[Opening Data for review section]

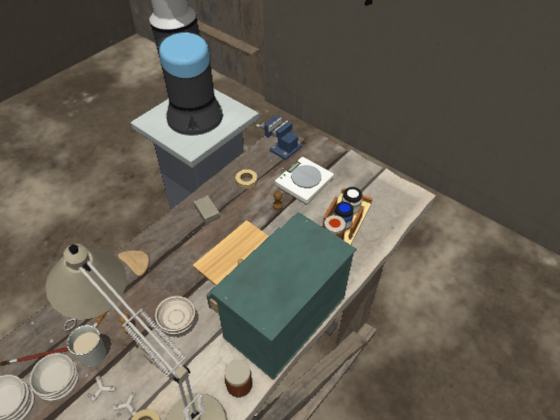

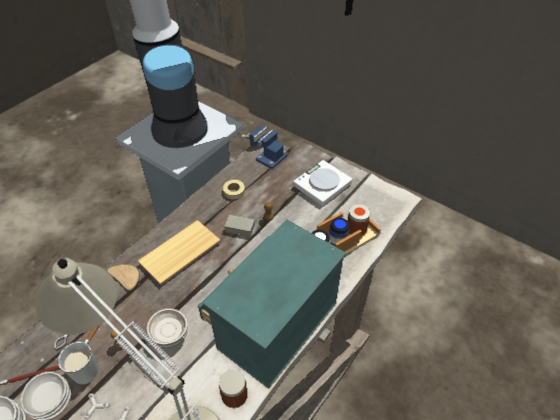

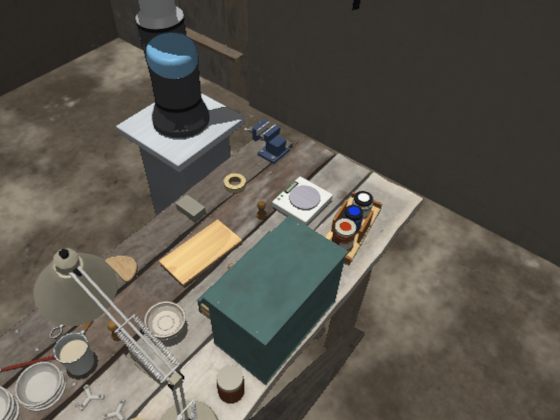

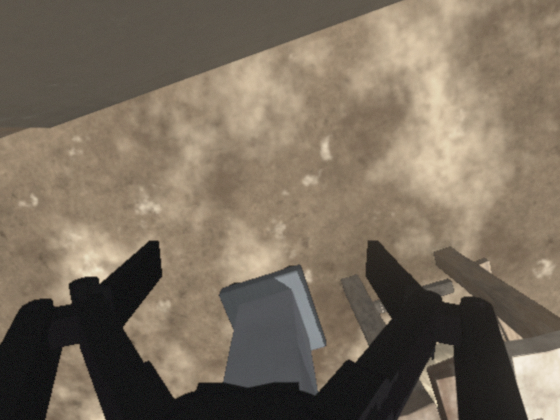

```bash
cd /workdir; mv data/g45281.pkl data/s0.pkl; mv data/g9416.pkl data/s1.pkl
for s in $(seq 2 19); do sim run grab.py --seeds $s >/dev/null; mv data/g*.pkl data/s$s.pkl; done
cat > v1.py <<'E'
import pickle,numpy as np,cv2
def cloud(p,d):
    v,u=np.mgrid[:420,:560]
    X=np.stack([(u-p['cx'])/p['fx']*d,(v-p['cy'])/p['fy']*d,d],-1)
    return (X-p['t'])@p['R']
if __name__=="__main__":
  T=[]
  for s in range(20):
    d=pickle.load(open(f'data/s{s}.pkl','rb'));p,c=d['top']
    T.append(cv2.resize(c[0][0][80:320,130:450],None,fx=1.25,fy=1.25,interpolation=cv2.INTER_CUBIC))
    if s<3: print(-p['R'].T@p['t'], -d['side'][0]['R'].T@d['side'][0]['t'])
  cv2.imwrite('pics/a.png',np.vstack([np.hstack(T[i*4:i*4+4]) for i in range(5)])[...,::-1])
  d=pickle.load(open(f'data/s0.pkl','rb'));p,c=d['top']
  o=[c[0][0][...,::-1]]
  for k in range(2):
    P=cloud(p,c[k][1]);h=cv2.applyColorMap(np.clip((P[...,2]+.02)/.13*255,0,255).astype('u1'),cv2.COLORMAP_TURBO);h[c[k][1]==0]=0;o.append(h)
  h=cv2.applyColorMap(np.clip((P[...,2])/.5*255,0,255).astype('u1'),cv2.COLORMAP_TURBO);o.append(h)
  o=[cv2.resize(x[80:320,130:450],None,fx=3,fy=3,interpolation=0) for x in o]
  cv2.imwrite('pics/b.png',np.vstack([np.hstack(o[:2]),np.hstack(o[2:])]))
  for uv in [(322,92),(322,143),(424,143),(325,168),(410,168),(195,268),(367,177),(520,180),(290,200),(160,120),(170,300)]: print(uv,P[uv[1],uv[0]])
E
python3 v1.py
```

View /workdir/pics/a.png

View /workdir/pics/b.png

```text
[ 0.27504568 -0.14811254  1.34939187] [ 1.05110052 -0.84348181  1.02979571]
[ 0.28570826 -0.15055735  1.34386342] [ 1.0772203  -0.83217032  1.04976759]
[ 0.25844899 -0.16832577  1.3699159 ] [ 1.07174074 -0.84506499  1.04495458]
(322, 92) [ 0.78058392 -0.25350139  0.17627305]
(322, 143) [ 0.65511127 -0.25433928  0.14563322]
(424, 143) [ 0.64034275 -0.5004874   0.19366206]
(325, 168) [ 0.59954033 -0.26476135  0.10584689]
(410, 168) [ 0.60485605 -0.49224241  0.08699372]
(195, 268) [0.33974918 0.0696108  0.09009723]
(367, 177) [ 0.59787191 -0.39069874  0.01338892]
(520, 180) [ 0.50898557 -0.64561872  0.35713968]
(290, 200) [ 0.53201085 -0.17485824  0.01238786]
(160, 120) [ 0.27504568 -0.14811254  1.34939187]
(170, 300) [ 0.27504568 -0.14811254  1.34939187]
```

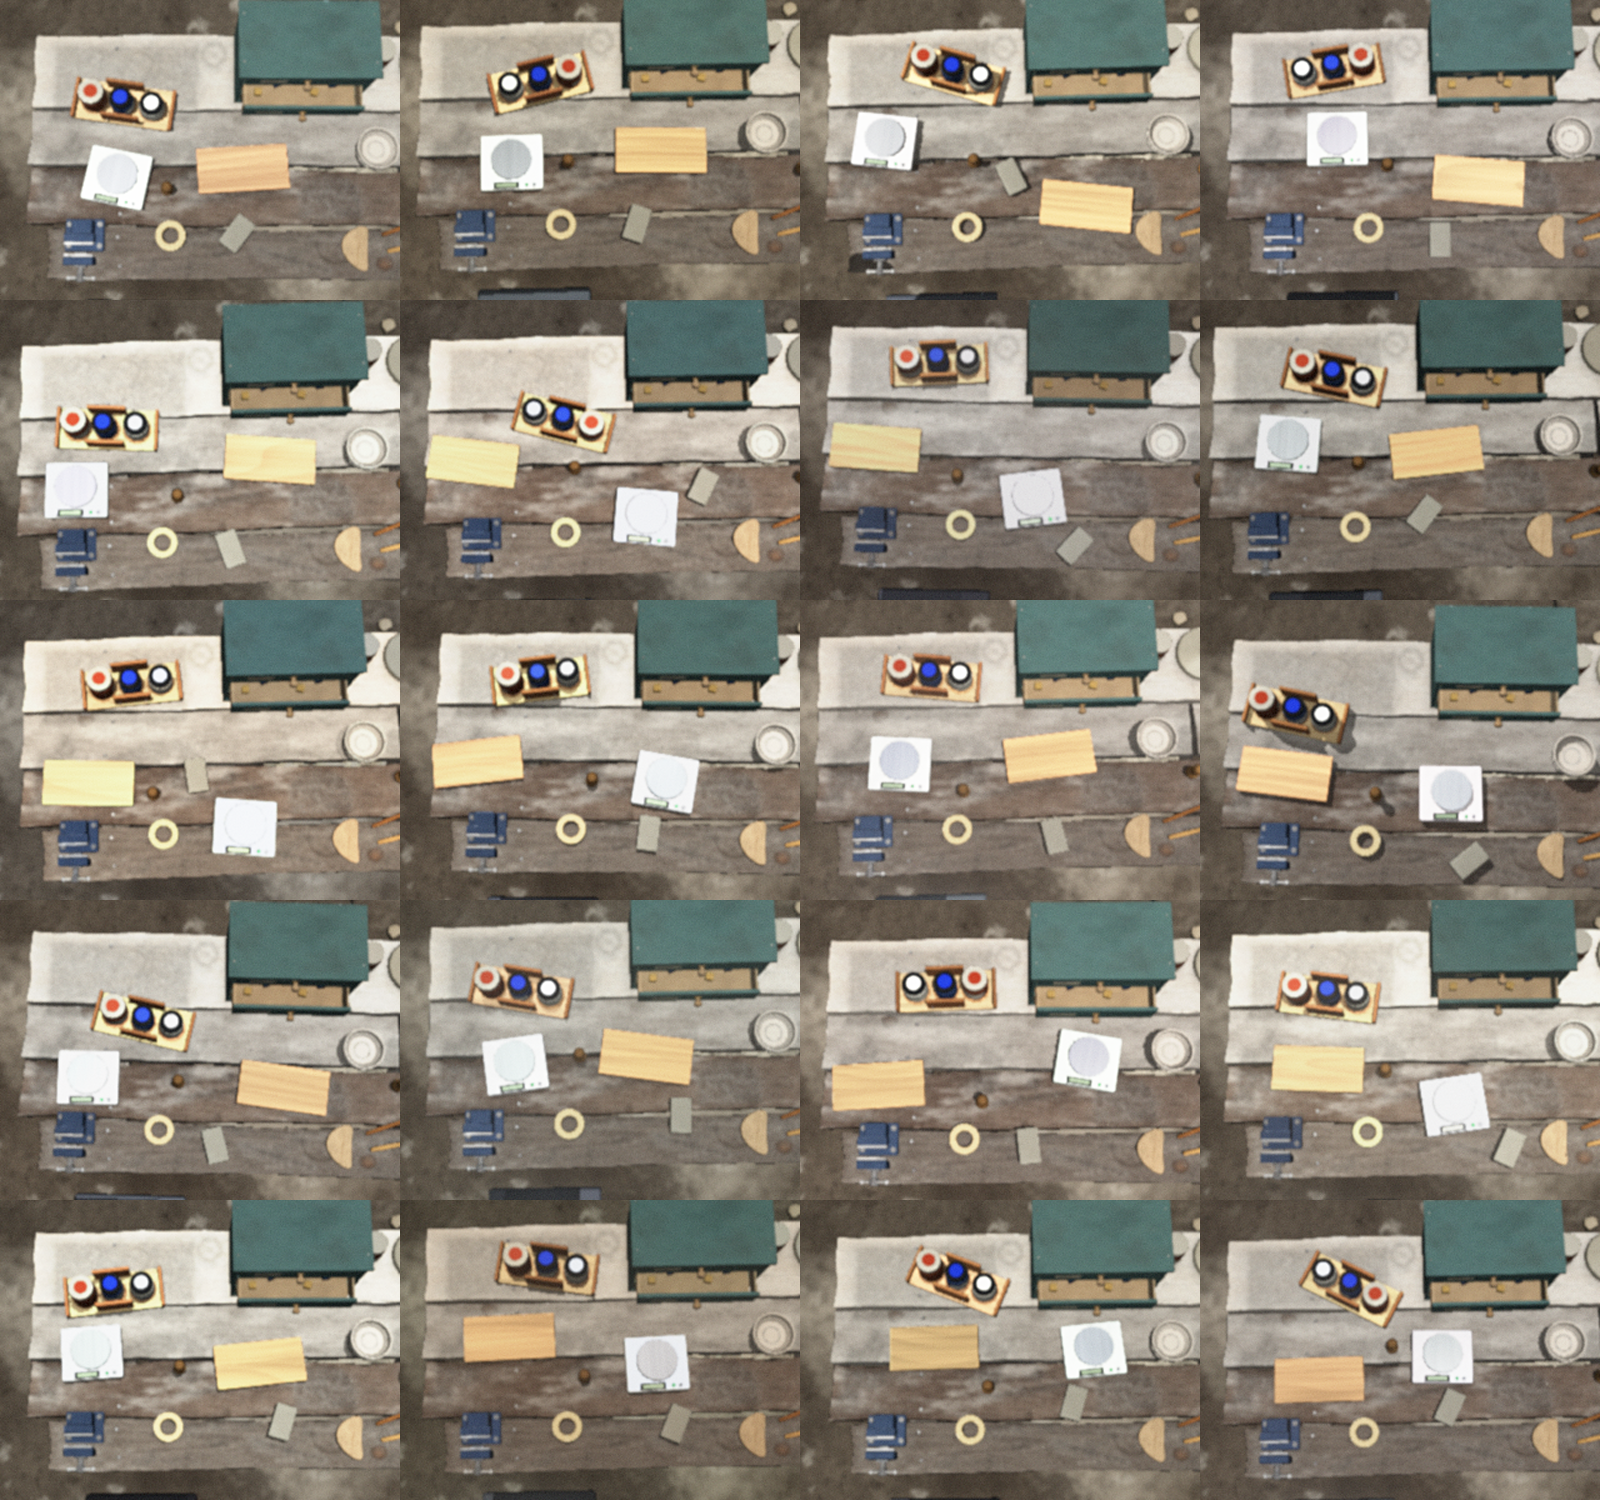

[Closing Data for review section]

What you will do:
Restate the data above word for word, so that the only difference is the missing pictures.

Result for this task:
```bash
cd /workdir; mv data/g45281.pkl data/s0.pkl; mv data/g9416.pkl data/s1.pkl
for s in $(seq 2 19); do sim run grab.py --seeds $s >/dev/null; mv data/g*.pkl data/s$s.pkl; done
cat > v1.py <<'E'
import pickle,numpy as np,cv2
def cloud(p,d):
    v,u=np.mgrid[:420,:560]
    X=np.stack([(u-p['cx'])/p['fx']*d,(v-p['cy'])/p['fy']*d,d],-1)
    return (X-p['t'])@p['R']
if __name__=="__main__":
  T=[]
  for s in range(20):
    d=pickle.load(open(f'data/s{s}.pkl','rb'));p,c=d['top']
    T.append(cv2.resize(c[0][0][80:320,130:450],None,fx=1.25,fy=1.25,interpolation=cv2.INTER_CUBIC))
    if s<3: print(-p['R'].T@p['t'], -d['side'][0]['R'].T@d['side'][0]['t'])
  cv2.imwrite('pics/a.png',np.vstack([np.hstack(T[i*4:i*4+4]) for i in range(5)])[...,::-1])
  d=pickle.load(open(f'data/s0.pkl','rb'));p,c=d['top']
  o=[c[0][0][...,::-1]]
  for k in range(2):
    P=cloud(p,c[k][1]);h=cv2.applyColorMap(np.clip((P[...,2]+.02)/.13*255,0,255).astype('u1'),cv2.COLORMAP_TURBO);h[c[k][1]==0]=0;o.append(h)
  h=cv2.applyColorMap(np.clip((P[...,2])/.5*255,0,255).astype('u1'),cv2.COLORMAP_TURBO);o.append(h)
  o=[cv2.resize(x[80:320,130:450],None,fx=3,fy=3,interpolation=0) for x in o]
  cv2.imwrite('pics/b.png',np.vstack([np.hstack(o[:2]),np.hstack(o[2:])]))
  for uv in [(322,92),(322,143),(424,143),(325,168),(410,168),(195,268),(367,177),(520,180),(290,200),(160,120),(170,300)]: print(uv,P[uv[1],uv[0]])
E
python3 v1.py
```

View /workdir/pics/a.png

View /workdir/pics/b.png

```text
[ 0.27504568 -0.14811254  1.34939187] [ 1.05110052 -0.84348181  1.02979571]
[ 0.28570826 -0.15055735  1.34386342] [ 1.0772203  -0.83217032  1.04976759]
[ 0.25844899 -0.16832577  1.3699159 ] [ 1.07174074 -0.84506499  1.04495458]
(322, 92) [ 0.78058392 -0.25350139  0.17627305]
(322, 143) [ 0.65511127 -0.25433928  0.14563322]
(424, 143) [ 0.64034275 -0.5004874   0.19366206]
(325, 168) [ 0.59954033 -0.26476135  0.10584689]
(410, 168) [ 0.60485605 -0.49224241  0.08699372]
(195, 268) [0.33974918 0.0696108  0.09009723]
(367, 177) [ 0.59787191 -0.39069874  0.01338892]
(520, 180) [ 0.50898557 -0.64561872  0.35713968]
(290, 200) [ 0.53201085 -0.17485824  0.01238786]
(160, 120) [ 0.27504568 -0.14811254  1.34939187]
(170, 300) [ 0.27504568 -0.14811254  1.34939187]
```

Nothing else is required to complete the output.